Some people may nay-say this loaf because its gluten free AND vegan but really those are just added bonuses. The buckwheat flour adds so much flavour and there is no need to use eggs or butter for binding and moisturising as the bananas do all the work for you!
  • 2 handfuls of sweet violet flower heads
  • 4 or 5 ripe fair trade bananas
  • 2 apples
  • 1 cup of walnuts
  • ½ a cup of muscovado sugar
  • ½ a cup of caster sugar
  • 2 cups of buckwheat flour
  • 1 tsp of bicarbonate of soda
  • ½ tsp grated nutmeg
  • 1 tsp cinnamon
  • ½ cup of water
The glaze:
  • The juice of half a lemon
  • 1 heaped tbsp icing sugar
Preheat the oven to 175ÂșC and line a loaf tin with greaseproof paper and a thin layer of olive or rapeseed oil.

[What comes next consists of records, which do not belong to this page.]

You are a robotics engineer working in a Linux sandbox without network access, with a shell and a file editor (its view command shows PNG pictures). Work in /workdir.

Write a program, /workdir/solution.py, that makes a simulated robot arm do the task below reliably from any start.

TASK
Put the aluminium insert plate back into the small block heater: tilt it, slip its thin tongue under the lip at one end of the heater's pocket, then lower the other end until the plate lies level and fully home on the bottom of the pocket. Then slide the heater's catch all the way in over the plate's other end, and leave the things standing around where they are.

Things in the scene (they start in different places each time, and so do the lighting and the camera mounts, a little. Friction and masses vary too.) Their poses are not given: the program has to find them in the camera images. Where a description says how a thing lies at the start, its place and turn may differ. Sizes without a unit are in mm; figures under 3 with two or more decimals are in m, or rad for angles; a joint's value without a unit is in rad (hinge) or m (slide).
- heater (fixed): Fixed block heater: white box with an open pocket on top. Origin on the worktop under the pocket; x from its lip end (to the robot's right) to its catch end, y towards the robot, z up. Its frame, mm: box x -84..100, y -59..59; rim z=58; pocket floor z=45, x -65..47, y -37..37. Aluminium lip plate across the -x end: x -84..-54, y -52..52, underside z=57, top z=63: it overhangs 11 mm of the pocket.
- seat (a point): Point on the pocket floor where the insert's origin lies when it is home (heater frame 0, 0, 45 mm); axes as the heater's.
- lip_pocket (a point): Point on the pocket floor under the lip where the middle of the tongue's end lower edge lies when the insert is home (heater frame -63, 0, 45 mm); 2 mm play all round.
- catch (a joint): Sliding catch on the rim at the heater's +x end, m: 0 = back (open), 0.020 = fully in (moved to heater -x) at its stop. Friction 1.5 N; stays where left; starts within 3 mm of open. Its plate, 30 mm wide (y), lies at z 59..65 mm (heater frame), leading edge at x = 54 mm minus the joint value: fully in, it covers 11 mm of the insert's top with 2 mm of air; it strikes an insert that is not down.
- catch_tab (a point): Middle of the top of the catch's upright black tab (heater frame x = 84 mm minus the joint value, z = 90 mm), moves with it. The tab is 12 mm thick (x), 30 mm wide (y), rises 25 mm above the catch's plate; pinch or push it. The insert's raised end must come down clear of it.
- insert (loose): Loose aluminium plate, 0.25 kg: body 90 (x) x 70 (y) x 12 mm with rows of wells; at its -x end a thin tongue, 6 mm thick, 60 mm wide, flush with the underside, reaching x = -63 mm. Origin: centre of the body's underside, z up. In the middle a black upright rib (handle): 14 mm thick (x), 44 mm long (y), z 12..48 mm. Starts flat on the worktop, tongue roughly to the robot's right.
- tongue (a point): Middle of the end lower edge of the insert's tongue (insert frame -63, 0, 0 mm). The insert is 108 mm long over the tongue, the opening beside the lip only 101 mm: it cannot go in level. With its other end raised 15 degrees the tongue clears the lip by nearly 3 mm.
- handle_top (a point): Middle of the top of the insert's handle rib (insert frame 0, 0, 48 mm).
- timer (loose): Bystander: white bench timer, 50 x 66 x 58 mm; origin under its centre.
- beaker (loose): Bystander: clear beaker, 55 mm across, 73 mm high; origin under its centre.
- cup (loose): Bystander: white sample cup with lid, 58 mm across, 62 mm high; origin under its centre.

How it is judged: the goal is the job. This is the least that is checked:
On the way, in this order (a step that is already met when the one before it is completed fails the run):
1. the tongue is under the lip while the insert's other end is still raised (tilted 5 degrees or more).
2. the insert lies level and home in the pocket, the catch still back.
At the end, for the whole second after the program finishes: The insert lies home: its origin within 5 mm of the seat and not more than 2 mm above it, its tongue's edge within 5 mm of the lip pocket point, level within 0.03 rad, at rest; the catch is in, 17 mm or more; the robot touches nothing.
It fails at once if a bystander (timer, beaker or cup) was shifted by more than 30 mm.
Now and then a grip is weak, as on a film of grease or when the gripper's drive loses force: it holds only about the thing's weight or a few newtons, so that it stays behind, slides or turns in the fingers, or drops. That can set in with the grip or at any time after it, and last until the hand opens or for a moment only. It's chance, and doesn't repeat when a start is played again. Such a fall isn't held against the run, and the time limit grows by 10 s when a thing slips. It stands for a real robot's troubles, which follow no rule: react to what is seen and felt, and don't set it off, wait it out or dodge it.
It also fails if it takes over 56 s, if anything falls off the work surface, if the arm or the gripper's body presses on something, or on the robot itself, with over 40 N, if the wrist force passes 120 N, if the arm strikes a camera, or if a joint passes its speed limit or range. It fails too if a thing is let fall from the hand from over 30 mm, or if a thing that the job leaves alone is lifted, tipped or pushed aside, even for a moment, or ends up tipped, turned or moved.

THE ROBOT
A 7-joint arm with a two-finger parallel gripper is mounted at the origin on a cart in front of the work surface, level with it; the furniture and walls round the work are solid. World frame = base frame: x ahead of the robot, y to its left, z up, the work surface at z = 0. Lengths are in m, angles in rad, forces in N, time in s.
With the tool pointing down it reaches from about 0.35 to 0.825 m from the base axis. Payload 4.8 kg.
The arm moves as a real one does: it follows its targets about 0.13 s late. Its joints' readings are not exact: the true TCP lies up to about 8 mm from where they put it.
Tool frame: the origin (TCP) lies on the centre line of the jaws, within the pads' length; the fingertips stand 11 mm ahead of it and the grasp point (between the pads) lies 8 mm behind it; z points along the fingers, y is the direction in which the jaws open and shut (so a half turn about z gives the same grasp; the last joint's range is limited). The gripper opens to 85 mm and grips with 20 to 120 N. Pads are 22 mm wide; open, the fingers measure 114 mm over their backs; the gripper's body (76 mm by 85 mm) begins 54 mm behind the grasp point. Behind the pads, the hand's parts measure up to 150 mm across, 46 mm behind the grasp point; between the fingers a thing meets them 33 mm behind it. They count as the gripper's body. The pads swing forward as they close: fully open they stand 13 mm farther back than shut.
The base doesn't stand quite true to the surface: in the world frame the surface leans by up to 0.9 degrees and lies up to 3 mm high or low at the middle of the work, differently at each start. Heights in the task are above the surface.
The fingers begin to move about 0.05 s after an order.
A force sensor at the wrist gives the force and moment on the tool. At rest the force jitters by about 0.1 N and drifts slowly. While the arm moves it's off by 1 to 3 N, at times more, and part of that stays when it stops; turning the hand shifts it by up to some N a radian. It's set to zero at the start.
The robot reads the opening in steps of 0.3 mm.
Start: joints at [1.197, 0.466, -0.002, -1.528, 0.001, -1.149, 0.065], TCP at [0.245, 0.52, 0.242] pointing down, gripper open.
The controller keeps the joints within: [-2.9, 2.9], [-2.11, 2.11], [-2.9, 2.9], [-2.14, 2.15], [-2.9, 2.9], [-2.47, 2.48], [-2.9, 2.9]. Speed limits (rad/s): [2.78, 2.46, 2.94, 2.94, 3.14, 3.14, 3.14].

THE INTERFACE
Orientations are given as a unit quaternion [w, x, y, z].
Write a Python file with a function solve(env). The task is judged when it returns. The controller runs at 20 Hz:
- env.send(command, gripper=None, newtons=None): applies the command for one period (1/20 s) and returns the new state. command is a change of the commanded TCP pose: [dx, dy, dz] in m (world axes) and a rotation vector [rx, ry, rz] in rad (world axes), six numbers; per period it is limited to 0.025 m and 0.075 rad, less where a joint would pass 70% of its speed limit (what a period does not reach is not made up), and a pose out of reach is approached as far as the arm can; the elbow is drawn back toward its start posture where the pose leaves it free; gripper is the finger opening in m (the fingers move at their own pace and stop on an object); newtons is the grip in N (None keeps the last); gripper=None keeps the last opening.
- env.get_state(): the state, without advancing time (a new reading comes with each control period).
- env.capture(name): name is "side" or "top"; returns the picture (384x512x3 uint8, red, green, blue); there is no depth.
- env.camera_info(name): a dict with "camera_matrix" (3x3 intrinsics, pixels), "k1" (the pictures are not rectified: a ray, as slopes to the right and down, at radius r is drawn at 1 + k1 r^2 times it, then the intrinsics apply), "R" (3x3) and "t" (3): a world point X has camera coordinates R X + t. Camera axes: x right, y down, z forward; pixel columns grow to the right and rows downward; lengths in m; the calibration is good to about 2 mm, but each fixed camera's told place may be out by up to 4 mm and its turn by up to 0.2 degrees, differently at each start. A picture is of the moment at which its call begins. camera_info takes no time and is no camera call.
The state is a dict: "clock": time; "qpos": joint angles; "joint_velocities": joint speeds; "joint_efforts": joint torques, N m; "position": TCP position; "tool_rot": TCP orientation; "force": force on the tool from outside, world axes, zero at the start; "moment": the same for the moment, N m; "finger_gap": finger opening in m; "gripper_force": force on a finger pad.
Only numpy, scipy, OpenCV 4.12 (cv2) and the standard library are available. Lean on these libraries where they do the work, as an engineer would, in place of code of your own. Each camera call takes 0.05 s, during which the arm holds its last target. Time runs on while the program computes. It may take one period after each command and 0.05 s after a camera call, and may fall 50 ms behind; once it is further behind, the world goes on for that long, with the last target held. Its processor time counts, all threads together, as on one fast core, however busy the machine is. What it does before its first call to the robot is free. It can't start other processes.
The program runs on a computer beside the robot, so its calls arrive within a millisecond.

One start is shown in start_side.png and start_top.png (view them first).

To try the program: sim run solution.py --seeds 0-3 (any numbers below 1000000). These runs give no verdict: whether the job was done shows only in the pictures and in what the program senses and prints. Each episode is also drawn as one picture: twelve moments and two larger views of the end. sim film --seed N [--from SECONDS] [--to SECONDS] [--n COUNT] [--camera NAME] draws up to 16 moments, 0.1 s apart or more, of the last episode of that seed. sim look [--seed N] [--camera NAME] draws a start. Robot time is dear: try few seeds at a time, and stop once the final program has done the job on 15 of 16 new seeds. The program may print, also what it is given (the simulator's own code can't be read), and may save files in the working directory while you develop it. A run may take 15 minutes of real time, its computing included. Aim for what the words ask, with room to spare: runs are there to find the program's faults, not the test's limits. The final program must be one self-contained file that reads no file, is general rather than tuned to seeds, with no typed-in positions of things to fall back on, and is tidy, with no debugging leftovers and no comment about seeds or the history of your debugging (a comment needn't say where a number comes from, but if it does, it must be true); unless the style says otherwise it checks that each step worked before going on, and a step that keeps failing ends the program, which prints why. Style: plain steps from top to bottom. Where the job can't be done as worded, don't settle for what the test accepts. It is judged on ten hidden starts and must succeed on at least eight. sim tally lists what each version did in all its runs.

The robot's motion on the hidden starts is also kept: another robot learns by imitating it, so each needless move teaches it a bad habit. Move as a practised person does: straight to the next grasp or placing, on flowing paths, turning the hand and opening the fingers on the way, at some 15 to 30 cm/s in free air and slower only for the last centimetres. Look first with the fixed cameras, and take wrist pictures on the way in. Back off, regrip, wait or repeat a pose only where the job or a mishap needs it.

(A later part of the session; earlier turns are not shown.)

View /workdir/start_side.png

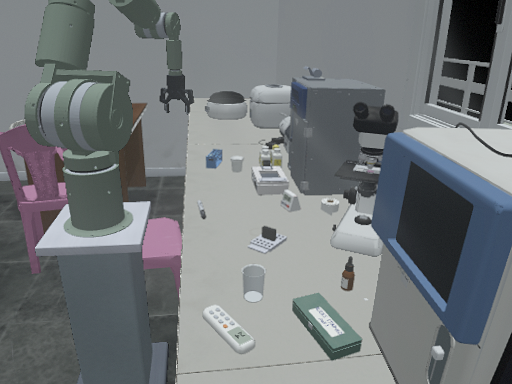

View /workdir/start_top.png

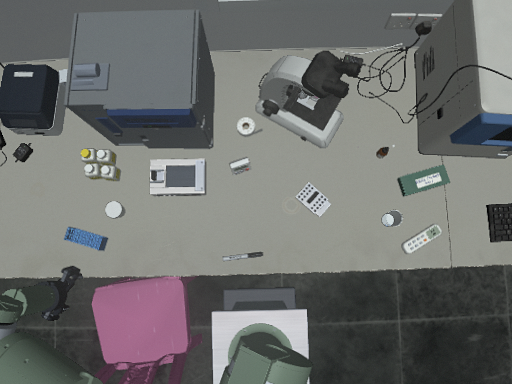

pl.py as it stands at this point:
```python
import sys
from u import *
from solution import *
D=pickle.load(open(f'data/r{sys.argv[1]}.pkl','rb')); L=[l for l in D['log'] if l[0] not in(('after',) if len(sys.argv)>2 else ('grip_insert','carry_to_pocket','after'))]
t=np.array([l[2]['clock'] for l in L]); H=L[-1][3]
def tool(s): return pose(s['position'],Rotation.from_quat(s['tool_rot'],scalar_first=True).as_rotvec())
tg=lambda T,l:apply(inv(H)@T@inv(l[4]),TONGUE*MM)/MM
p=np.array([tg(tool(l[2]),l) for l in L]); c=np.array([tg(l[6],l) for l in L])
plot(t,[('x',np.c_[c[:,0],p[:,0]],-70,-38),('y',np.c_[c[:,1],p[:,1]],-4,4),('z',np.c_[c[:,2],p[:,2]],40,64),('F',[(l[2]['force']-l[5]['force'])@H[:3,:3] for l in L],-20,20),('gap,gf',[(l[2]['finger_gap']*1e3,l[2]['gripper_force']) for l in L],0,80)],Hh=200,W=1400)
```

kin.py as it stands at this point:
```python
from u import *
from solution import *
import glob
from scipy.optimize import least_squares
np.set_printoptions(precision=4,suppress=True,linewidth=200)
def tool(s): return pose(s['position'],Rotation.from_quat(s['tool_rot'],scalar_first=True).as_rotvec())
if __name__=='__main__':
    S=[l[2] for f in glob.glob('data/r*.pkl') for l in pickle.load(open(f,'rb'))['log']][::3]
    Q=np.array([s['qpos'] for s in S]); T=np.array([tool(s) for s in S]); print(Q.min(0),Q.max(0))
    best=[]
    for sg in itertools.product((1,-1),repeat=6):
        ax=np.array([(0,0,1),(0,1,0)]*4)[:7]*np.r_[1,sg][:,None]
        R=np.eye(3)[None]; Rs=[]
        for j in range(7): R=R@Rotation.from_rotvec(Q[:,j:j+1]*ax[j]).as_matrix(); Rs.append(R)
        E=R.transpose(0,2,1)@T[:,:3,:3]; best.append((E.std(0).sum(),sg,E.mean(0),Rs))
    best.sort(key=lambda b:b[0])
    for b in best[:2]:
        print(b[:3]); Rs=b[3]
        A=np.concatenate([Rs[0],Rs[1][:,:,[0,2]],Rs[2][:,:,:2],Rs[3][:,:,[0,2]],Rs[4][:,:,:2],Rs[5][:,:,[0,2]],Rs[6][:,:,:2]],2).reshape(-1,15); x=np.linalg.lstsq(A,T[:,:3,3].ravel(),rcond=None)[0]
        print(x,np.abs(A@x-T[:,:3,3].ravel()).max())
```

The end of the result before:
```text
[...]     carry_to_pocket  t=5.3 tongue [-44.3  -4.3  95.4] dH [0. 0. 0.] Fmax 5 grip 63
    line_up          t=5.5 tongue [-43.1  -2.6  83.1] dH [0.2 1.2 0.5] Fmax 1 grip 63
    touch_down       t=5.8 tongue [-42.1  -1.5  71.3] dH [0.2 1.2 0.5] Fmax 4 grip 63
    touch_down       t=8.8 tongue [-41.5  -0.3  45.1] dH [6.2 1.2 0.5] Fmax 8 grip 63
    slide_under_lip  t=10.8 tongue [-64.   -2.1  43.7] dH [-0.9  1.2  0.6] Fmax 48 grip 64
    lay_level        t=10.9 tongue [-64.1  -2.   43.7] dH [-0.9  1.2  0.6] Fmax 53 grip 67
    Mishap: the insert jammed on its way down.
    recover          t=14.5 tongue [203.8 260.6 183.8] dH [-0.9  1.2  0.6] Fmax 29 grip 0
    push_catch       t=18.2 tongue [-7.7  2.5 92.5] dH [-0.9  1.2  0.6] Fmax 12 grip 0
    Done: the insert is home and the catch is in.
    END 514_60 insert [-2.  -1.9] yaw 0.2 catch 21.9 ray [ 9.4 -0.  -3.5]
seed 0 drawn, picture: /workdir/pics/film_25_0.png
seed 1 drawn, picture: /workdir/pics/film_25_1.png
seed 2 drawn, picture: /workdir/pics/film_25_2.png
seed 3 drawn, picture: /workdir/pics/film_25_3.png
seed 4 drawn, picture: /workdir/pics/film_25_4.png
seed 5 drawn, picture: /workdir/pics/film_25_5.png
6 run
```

In a large bowl, mash your bananas with the sugars until it becomes creamy and well mixed. Add half the flour and mix, then add the second half and spices. Stir in the water then gradually add the soda, mixing as you go. Fold in the apples and walnuts and spoon into the baking tin. Score the top with a knife to allow it to rise and bake straight away for 1 hour.
Pour over your glaze and scatter the violets.